Will new job solve everything?
DEAR CAROLYN: I work from home in a position I absolutely love — I would happily stay for at least a few more years. However, due to my education and experience, I’m qualified for much higher-level jobs and applied for one on the advice of a former academic adviser. I got the job and accepted the offer. It comes with a prestigious title, 50% raise and decent job security.
I had a full-on anxiety attack when I got the offer letter, and every time I think about it, I feel nauseated and anxious and want to throw up. I feel like I’m ruining a good thing. This new job will be tougher hours, have a commute, require professional clothing every day and be very visible politically, all things I currently enjoy not having in my life.
I’m also married and hoping to start a family soon. My spouse also works from home, but at a fairly low-paying job — in a field they love — and they haven’t applied for a single new job since we met. They have progressed career-wise, but aren’t as motivated as they like to talk up. I’m tired of, “Next year I’ll get a job that pays well.”
I have a lot of built-up resentment. I feel like I have to take this job to pay for our rent and a child and our lifestyle. On top of all of it, I do the vast majority of chores and emotional labor, and I’m just tired of it all.
I guess I’m asking, is there another perspective on all this? I think logistically I have to take the job, so how do I get over the anxiety and resentment? It could be a wonderful fit, and I could love it, too. If I decided not to take it, I’d always wonder.
And is it a bad idea to bring a child into this? It’ll all get worse, won’t it?
— Anonymous
DEAR READER: Yes, it’s a bad idea to bring a child into this. (So unfair to the child.)
It’s also a bad idea to bring a job into this.
Either take the job or don’t take the job because that’s what you want; don’t take the job because you feel cornered into it by [counting on my fingers] your spouse’s inertia, your lifestyle, your family plans, your rent, your ex-adviser, your education and experience, your frustration over broken promises, that side-eye you keep getting from your cat.

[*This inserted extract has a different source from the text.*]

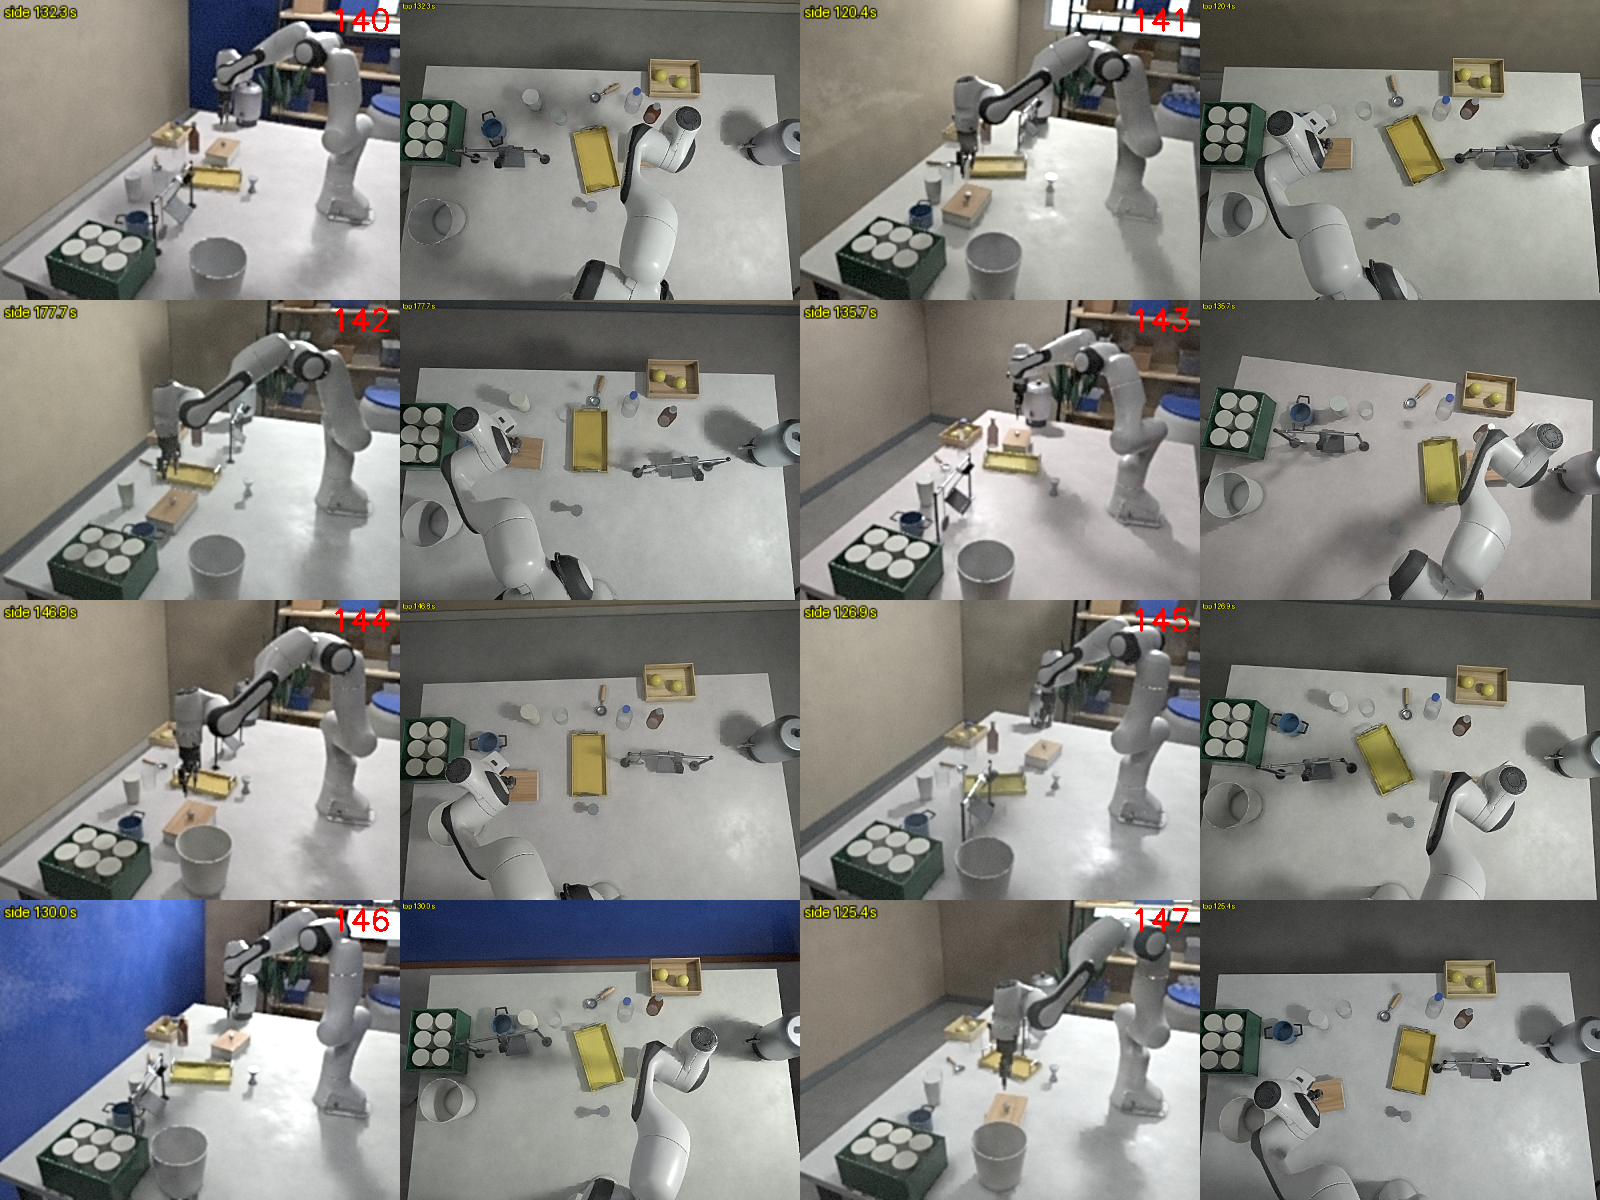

Just as these aren’t good enough reasons to take on a challenging new job, anxiety flare-ups aren’t good enough reasons not to take on a challenging new job. Anxiety is a reason to seek treatment for your anxiety.
That, in turn, will help you make better decisions, and act better on the decisions you make.
Similarly: Your spouse’s inertia — and your frustration, money concerns, family planning, and domestic and emotional labor imbalances — are all reasons to turn your attention to your marriage. Clearly you need to renegotiate the division of labor; an arrangement that breeds resentment is not sustainable. And if you’re upgrading your job only because your spouse won’t, then that needs due airing.
However, it’s not so clear what else has to change, if anything. What happens if you both stay in these lower-paying jobs you love? Does happiness count?
Is it possible they “talk up” so much only because you keep pushing them to trade up?
Is earning more your only option? Are your lifestyle costs so non-negotiable, they decide what you both do for a living? Or is spending less an option?
I see several different problems, pressures, needs, hopes and ambitions too knotted up for you to address any of them effectively. That alone could be making you anxious. It would also explain why it’s so tempting just to hope the prestigious new job fixes everything.
I hope you’ll slow yourself (way) down, separate the different threads and give each of them your full attention, one at a time, in a logical order. Such as: anxiety, marriage, jobs/ career and then, only then, the kid question. Tease them apart, then put yourself back together.
DEAR CAROLYN: Unless a guy has more than one wife, using “they” to describe her makes him appear uneducated. It doesn’t matter who says it is OK because it is not. It is bad grammar, and the feelings of those who don’t care that it is are no more important than the feelings of those who do care.
I will immediately stop reading anything that misuses “they” like that. No loss to either of us.
— S.
DEAR READER: A person using “they” as a singular pronoun does seem uneducated, yes. But language is not static, nor is culture, and I think we can both agree the arc of the moral universe doesn’t bend toward grammatical precision. That’s why the person harrumphing new usage quickly becomes the one sounding uneducated. An outcome you precipitate, by the way, by limiting what you read.